Tuesday, January 4, 2011

Craftsman one of last of a dying breed

At his East Memphis shop, furrier Jim Holloway was ironing muskrat to make a man's coat. Later, he used a fur knife to cut pelts, some of which he buys from trappers in this region, and sewed pieces together on a 1930s looping machine.

Furrier Jim Holloway of Holloway Furs can turn a mink coat into a bomber jacket (for $300 to $700), or turn a mink stole into a vest ($700 to $800).

Holloway is one of the last of a dying breed, a furrier who does his own handiwork -- designing, cutting and sewing fur coats and other items. He has been especially busy lately because fur, both real and faux, is a big fall fashion trend.

"I've never seen so many women bringing magazine clippings," he said. Many want fur trim added to their coats or to have old mink stoles turned into trendy vests.

Holloway grew up in Water Valley, Miss., where he was a trapper from age 12 to 30. He caught raccoon, fox, bobcat, beaver and mink, stretched and dried the skins and sold them on the open market.

He came to Memphis in 1984 and apprenticed with now-deceased master furriers Hewlett Lewers for two years and Grady Horton for seven. In 1988, he also worked as a master furrier for King Furs, restyling, altering and repairing furs and overseeing the cleaning. In 1992, he started his own business, Holloway Fur Co., which is now at 404 Perkins Ext.

He's an animal lover who has a menagerie of pets, as well as two horses he keeps in Water Valley, where he owns four log cabins. They were handbuilt by a friend and trapper who went to Alaska to start a bear-hunting service.

"I don't think any furrier I ever knew got as excited about it as I did," said Holloway, who can't stop talking about furs. "When you love something, you eat, sleep and breathe it," he said.
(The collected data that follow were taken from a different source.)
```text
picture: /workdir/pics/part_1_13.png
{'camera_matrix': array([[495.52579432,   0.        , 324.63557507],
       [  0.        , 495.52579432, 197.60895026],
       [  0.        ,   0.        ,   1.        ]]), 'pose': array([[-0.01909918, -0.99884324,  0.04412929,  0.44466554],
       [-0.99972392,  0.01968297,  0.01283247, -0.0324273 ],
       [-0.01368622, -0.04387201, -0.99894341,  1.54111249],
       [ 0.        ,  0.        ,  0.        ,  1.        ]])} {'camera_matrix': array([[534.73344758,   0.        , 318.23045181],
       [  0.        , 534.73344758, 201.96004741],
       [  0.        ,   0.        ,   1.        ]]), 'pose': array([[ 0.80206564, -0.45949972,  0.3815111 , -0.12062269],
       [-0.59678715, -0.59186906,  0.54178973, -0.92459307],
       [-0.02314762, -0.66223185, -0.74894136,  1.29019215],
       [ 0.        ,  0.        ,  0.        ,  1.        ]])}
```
Flipping over a top-quality mink coat, he exposed thousands of short seams that branched through it like veins. The coat was "let out," which means it was made by cutting fur in narrow strips and stitching them together in such a way that it produces a coat that

appears to be seamless. It may take him 180 to 220 hours to make such a coat.

He gets some help from his only assistant, Jimmie Morris, who does finishing work and embroidery.
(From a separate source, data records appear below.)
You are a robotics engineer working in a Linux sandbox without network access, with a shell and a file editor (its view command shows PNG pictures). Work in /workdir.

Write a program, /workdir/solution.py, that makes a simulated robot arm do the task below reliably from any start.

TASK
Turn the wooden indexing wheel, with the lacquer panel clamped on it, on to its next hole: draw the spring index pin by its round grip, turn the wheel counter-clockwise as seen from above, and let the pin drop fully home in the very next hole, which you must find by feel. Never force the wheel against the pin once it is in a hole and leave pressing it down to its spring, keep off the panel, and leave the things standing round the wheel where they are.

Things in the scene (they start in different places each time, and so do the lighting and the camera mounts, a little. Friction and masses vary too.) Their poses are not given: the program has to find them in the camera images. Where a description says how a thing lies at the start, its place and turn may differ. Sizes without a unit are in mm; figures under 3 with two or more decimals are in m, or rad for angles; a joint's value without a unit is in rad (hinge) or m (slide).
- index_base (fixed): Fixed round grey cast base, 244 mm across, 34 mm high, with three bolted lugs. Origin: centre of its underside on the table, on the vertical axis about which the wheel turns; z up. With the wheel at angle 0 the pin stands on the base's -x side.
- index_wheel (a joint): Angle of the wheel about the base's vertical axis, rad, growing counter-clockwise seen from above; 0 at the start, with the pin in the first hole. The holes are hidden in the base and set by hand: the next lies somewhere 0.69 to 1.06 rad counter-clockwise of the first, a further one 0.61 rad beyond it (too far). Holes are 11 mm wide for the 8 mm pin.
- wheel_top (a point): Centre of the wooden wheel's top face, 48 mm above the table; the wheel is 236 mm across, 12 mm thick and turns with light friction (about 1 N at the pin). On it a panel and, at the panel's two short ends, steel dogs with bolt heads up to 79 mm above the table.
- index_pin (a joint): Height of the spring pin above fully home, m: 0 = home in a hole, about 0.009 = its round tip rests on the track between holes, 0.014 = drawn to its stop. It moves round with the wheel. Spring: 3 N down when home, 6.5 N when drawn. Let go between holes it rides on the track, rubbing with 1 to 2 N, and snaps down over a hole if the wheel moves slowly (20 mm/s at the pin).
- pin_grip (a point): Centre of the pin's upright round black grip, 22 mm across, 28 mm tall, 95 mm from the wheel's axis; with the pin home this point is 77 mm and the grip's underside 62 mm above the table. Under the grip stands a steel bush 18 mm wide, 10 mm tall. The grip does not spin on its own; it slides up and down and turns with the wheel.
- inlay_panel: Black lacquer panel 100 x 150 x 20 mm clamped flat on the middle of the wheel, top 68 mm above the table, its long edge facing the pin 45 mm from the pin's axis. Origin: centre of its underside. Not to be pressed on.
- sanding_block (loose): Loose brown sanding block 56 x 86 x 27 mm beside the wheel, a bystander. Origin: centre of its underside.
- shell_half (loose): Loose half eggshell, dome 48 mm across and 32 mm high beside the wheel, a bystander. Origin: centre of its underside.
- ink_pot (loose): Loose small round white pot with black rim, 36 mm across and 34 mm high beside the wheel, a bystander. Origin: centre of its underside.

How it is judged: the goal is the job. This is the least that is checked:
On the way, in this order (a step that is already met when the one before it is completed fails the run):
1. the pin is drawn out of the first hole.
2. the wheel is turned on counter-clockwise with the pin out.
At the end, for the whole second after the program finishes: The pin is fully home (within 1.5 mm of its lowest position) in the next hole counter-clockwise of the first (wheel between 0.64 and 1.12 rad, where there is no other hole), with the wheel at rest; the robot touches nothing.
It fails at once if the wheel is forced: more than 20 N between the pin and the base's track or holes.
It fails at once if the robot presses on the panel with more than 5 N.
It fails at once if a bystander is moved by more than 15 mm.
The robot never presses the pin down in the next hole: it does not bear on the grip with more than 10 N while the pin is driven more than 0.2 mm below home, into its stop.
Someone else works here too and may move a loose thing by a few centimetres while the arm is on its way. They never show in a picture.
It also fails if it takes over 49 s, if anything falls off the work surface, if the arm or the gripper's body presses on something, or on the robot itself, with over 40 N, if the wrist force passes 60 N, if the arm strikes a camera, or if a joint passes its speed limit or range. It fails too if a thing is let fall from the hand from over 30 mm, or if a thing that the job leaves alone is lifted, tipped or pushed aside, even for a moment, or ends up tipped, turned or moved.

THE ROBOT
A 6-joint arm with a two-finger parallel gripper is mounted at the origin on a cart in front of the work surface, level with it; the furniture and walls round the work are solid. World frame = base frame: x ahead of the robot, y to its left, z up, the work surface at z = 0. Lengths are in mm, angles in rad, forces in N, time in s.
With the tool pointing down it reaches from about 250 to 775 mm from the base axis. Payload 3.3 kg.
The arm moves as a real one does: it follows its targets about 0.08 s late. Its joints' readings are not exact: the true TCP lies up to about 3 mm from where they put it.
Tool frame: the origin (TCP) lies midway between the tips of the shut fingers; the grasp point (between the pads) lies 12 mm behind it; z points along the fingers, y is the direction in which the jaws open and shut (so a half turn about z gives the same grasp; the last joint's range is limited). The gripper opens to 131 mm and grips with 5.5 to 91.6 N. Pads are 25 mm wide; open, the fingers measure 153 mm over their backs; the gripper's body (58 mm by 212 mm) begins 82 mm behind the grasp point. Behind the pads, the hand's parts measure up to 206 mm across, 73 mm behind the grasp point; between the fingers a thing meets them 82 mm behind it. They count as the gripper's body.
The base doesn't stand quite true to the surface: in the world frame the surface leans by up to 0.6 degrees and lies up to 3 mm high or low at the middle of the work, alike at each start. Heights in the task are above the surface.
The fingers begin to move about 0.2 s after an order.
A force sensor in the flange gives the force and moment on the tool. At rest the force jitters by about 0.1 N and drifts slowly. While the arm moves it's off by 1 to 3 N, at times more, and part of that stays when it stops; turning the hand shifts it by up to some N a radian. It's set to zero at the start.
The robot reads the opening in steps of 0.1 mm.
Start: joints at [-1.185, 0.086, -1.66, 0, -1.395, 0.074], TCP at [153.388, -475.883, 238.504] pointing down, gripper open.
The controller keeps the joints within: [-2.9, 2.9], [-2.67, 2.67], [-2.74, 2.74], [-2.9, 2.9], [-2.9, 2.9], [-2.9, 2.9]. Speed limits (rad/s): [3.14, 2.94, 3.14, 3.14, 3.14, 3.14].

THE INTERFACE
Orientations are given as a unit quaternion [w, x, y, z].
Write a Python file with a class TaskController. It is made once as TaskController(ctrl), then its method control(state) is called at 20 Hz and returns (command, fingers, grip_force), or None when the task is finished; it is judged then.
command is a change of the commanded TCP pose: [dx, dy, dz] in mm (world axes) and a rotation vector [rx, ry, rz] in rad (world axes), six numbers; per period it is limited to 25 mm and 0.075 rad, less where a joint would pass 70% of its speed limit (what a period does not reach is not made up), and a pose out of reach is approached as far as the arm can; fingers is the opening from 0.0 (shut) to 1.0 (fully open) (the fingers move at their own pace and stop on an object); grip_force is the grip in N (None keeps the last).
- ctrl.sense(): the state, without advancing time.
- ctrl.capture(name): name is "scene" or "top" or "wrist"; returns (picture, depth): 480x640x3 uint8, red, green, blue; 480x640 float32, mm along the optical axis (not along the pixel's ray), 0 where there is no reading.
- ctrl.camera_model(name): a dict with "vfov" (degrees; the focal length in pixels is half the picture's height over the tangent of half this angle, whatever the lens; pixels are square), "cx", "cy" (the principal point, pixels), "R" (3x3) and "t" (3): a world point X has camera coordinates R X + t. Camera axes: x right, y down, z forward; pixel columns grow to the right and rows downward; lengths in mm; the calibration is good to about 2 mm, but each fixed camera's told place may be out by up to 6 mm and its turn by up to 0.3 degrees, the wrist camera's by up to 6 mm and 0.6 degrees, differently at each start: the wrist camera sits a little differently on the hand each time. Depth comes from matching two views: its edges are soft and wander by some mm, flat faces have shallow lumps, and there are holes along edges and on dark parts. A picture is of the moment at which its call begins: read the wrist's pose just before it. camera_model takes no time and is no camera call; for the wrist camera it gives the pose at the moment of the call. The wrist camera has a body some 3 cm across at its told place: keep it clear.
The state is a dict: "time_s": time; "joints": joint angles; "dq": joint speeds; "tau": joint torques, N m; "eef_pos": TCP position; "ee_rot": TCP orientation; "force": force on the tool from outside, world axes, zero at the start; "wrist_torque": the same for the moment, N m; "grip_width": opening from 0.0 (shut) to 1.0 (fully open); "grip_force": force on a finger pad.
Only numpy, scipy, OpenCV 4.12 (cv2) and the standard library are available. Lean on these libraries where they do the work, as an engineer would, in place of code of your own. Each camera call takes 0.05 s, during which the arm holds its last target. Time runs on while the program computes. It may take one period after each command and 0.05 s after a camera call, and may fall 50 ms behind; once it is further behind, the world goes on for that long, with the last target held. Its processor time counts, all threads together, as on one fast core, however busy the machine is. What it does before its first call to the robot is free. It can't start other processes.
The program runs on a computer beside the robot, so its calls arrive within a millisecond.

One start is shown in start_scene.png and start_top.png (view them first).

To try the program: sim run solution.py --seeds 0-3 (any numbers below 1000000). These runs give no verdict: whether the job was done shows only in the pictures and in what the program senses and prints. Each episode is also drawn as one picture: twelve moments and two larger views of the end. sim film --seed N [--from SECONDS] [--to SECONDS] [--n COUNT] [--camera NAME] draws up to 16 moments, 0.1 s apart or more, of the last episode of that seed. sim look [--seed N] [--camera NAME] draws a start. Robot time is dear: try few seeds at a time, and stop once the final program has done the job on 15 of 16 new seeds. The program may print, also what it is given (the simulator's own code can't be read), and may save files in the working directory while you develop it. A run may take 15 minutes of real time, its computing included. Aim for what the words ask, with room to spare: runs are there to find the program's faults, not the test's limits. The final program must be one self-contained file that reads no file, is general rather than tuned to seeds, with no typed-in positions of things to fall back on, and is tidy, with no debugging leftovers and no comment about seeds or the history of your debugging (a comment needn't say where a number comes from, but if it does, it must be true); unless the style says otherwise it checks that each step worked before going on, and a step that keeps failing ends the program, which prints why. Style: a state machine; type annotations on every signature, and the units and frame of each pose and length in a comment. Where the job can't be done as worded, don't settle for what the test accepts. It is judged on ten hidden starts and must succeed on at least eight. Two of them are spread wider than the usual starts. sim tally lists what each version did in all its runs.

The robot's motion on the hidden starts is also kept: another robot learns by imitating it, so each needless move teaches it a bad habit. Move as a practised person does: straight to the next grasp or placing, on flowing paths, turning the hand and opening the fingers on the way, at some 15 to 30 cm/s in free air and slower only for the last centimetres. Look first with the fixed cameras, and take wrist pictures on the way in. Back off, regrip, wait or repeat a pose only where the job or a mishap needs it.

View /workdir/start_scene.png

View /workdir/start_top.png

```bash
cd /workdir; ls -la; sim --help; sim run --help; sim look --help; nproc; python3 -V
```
"True furriers are very rare," said Al Hernandez, furrier at Fletcher & Bensky Furs in Little Rock, the largest full-service furrier in Arkansas. "Holloway is excellent. He makes it as if he were going to wear it himself."
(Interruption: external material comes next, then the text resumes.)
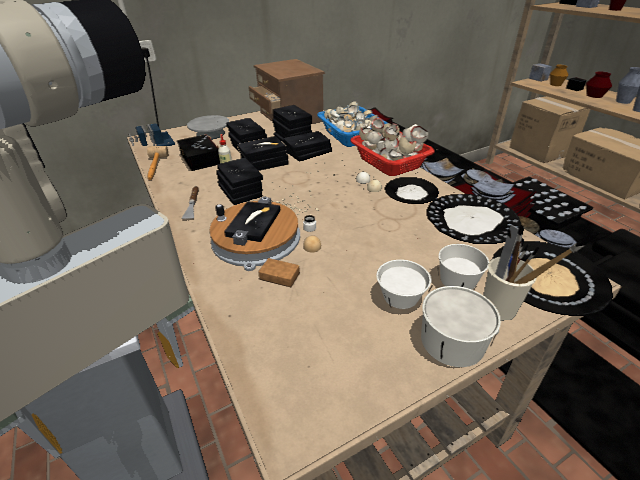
Most American furriers are in New York, said Memphian Greg Gang, a retired millwork manufacturer who grew up in his family's fur trade business in New York and created fur coats himself for 10 years. Americans and Canadians still make the best fur coats, he said, but their numbers are dwindling for lack of apprentices. Young people don't care to learn the craft.

Gang helped teach Holloway cutting and sewing, "but he is far better than I ever was," he said. "He understands couture, style, trends and matching furs," which takes great skill, especially when restyling an old fur.

Holloway views trapping and hunting as part of the ecosystem. He says sometimes those are the most humane ways to handle the overpopulation of beaver and deer that damage crops and land and predators such as fox, bobcat and raccoon that eat turkey eggs, among other things.

"For every hunter and trapper, the No. 1 concern is that the species be preserved and properly managed so the sport never goes away," he said.

Holloway turns mink jackets into fashionable bomber jackets and made a lining for one man's Burberry jacket out of his wife's old mink coat. Old furs may also become fur pillows and throw rugs. He's especially proud of his custom beaver blankets.

Prices vary, but in general, collars and cuffs from his recycled minks can be added to a coat for about $300 to $700, depending on the size of the collar. A mink stole can be turned into a vest for $700 to $800.

Restyling a mink coat can cost anywhere from $150 to $1,500, depending partly on whether the coat must be enlarged. But restyling may be worthwhile since mink coats have doubled in price in the last 10 years, he said, mainly because of growing demand from China.

Holloway said his craft dates to the 1400s. But the first master furrier may go back much further. He keeps Genesis 3:21 carved in wood on his front desk: "Unto Adam also and to his wife did the Lord God make coats of skins and clothed them."